Despite the need for Kennedy to continually stay on top of international concerns, he was a president who spoke passionately about domestic issues and the rights of man, which he believed should come not from the generosity of the state but from the hand of God. In his inaugural address, he made it clear that his generation of Americans was “unwilling to witness or permit the slow undoing of those human rights to which this nation has always been committed, and to which we are committed today at home and around the world.”

Kennedy made it clear in his inaugural address that his concern for freedom and an end to poverty was not just a domestic issue but global in reach: “To those people in the huts and villages of half the globe struggling to break the bonds of mass misery, we pledge our best efforts to help them help themselves, for whatever period is required … because it is right. If a free society cannot help the many who are poor, it cannot save the few who are rich.”
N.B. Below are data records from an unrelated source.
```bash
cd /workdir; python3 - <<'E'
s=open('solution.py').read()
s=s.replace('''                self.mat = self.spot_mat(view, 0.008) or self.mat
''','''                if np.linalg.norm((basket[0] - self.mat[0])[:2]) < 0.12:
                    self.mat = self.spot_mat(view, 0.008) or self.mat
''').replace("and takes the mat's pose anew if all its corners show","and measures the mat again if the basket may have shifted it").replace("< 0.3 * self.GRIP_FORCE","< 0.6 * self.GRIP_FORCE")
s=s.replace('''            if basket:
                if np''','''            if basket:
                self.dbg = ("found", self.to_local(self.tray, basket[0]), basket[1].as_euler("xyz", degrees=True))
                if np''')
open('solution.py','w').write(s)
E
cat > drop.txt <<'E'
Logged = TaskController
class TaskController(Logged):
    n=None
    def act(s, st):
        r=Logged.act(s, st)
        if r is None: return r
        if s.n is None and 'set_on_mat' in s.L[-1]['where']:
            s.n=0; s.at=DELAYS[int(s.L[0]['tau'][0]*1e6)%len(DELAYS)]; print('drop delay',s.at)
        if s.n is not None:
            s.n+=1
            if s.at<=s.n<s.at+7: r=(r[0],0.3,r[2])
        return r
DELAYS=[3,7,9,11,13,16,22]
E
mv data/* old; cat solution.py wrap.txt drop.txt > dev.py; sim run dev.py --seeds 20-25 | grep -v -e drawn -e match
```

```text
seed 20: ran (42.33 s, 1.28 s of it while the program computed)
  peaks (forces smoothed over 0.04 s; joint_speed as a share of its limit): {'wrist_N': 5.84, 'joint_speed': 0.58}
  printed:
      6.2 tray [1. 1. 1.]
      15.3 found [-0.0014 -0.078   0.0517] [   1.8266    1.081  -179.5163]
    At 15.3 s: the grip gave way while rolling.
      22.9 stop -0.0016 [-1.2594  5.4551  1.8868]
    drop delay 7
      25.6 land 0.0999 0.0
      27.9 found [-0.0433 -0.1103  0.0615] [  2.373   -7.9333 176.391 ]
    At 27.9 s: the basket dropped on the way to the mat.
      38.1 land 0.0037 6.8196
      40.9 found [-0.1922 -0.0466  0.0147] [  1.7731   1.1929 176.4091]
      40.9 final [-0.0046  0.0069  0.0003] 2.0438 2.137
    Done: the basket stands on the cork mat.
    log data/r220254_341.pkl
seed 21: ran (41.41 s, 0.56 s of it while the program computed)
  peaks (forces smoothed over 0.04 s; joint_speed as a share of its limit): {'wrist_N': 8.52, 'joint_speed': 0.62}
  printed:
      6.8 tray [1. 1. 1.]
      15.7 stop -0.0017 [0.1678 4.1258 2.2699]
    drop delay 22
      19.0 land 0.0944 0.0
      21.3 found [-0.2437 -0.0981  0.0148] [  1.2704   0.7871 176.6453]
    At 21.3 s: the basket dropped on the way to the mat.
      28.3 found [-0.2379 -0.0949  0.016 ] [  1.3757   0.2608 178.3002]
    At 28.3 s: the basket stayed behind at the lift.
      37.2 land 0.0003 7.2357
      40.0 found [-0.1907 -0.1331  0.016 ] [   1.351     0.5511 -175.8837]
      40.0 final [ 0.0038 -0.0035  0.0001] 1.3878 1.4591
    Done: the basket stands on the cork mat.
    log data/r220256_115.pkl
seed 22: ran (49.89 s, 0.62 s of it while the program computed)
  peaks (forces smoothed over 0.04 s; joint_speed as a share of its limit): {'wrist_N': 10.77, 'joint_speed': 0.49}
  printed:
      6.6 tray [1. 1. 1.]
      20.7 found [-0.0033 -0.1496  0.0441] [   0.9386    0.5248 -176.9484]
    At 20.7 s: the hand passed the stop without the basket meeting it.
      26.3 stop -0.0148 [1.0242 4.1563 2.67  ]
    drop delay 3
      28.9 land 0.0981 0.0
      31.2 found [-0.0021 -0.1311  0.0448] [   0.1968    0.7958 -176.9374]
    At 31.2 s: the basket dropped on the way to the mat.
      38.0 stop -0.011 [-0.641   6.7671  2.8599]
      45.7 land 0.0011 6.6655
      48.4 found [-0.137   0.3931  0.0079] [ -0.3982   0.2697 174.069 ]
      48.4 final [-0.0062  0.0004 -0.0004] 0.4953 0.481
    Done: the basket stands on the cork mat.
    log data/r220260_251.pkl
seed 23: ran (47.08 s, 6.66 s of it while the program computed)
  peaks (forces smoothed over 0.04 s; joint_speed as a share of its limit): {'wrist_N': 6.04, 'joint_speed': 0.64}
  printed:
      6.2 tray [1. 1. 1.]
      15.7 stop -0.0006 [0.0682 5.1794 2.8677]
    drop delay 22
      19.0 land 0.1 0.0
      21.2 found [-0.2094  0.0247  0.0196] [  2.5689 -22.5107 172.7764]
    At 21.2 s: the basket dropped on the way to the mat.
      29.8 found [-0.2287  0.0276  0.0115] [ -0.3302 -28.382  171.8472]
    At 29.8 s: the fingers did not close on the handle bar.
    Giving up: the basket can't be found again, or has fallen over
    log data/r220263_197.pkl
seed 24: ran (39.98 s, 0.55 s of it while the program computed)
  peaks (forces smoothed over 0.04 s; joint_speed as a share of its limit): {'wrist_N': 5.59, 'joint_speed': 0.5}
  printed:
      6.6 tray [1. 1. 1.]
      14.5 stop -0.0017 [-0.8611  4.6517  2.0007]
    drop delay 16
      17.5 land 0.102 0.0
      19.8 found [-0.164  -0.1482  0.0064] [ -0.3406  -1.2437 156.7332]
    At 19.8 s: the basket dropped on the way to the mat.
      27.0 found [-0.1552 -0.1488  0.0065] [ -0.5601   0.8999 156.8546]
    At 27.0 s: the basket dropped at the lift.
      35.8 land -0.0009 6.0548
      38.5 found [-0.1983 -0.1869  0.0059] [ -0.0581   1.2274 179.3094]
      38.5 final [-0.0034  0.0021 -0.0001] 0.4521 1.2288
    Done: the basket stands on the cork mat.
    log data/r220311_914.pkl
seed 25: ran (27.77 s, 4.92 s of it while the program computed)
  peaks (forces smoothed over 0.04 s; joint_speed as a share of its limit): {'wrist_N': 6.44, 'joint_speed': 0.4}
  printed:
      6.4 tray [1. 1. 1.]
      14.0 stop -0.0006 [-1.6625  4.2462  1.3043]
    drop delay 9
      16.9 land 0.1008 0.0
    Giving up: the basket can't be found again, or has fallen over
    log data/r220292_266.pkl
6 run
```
Kennedy continued his address with an introduction to a planned initiative in Latin America “to assist free men and free governments in casting off the chains of poverty… and to join with them to oppose aggression or subversion anywhere in the Americas.” This pronouncement was an overture to what eventually became the Alliance for Progress, a very successful joint effort involving the United States and the Latin American countries.

Although he did not mention the Soviets by name in his address, he did refer to “both sides” in his invitation to work together to eradicate disease, conquer the deserts, encourage the arts and commerce, and “heed in all corners of the earth the command of Isaiah—to ‘undo the heavy burden [and] let the oppressed go free.'” He called for a united struggle against the common enemies of man: tyranny, poverty, disease, and war.

The most remembered statement in Kennedy's inaugural address is, of course, a call to Americans to ask not what your country can do for you but what you can do for your country. Not as well remembered, perhaps, is his next sentence: “My fellow citizens of the world: ask not what America can do for you but what together we can do for the freedom of man.”